For Halloween, Melanie hangs on the wall a blood red tweed jacket, a black and white checkered shirt, two lime green socks, and a Ronald Reagan mask from Spencer’s. Which isn’t the easiest place to shoplift. Thank God she’s Caucasian with straight teeth. White people really do get all the breaks. Ah-ha moment number two. Karen and Melanie’s mother practice in the den their Twiddle Dee and Twiddle Dumb marching song while in the guest bathroom, adjacent to Melanie’s bedroom, Melanie’s father perfects a bad impersonation of Captain Morgan while Tom rocks in the full-length mirror a Tarzan loincloth and sexy, hairy chest. Ah-ha moment number three.

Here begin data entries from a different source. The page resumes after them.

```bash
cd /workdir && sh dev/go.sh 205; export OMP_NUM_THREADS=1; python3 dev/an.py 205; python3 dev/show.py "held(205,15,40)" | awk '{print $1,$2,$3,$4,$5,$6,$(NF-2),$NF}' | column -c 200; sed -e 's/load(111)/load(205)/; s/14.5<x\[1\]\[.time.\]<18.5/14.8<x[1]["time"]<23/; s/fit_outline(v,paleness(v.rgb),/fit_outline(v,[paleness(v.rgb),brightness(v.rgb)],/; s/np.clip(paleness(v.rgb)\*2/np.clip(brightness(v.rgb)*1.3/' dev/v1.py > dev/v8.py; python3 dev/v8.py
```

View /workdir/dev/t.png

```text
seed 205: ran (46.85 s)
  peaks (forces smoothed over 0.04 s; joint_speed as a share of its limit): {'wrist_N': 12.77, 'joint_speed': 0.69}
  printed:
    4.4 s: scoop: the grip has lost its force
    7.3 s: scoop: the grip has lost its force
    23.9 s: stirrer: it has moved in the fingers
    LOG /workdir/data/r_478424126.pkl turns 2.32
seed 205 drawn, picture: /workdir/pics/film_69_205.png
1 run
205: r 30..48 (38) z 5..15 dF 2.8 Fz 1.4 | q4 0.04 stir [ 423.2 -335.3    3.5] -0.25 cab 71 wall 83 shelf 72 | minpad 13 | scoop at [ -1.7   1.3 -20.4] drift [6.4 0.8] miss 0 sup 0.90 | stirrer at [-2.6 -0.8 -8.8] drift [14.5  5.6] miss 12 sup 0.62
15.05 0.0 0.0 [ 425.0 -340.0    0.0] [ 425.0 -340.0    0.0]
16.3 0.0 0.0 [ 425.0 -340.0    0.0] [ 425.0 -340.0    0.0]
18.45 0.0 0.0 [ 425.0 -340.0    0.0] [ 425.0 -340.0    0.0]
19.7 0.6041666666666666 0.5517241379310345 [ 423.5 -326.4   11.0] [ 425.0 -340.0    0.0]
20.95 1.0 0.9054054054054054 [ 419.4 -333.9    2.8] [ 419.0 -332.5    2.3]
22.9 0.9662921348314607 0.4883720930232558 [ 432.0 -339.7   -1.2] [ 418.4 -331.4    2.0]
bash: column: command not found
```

“Jane likey,” she says as Tom passes the bedroom.

He stops and backtracks. “You okay doing candy patrol all by yourself?”

“Sugar’s a girl’s best friend.”  She lifts from the dresser an orange bowl filled with candy bars and lollipops. “Comfort food for at least a month if nobody shows.”

He scans the bedroom. “So you do this on purpose?”

“Do what?” She undresses a lollipop and sucks.

“Dress the walls.”      

“Tom, we’re leaving,” Karen yells from the kitchen. “Come on already.”

“I’ll join ya on Blackberry Street.” He winks at Melanie. “Melanie and I here are discussing appropriate candy to kid ratios.”

“Don’t bore her with all your stupid mathematics stuff,” Karen says, disappearing down the street, alongside Betsy and Melanie’s parents.

“Why on the walls and not on your body?”

“I can’t wear them until they’re ready.” She sets the bowl between her legs. “They need time to familiarize themselves with the new environment.”

“How considerate. How long does it usually take to break them in?”

“It depends on their virginity.”

He laughs. “You’re funny.”

“You find my clothes virginity funny?”

“I’ve never heard you talk before.”

“I can stop.”

“No. I’m definitely interested in what’s going on here.” He widens his stance. “Please continue, candy girl.”

“Once the fabric bonds with my skin.” She looks directly in his eyes. “I know things will never be the same.”

“How perceptive. And analytical. You should be a doctor.”

“It only works when the time is right.” She closes the window blinds, eviscerating the yellow light streaking in from the street lamp. “Like right now.” She drops to her knees and rips off the loincloth. Ah-ha moment number four.

“Here it comes.”

She swallows and pushes him away. “I need Percocet.”

“I can’t do that.”

“Not even for a fifteen-year-old girl?”

“I thought you were seventeen.”

“I need Vicodin and Ativan, too.”

“Tom, where are you?” Karen yells from the front door.

Tom cowers behind the mattress while Melanie sticks her head out the bedroom door. “I’m afraid he’s already come and gone.”

“Did he say where he was doing?”

“Something about going downtown.”

“Did he change clothes?”

“Oh, he changed alright. That I can tell you for sure.”

“Well, if he comes back, tell him Betsy was crying for him.”

“You can count on me to tell him exactly what he needs to do. And know.”

Twenty-seven days later, during Melanie’s father’s funeral, while her mother and Karen sob, and while Tom reads scripture verses about friendship, faith, and finding eternal peace through rest, Melanie, riding the high on Percocet, Vicodin, and Ativan, sits quietly between her mother and Karen, cradling Betsy as if she were her own. Ah-ha moment number five.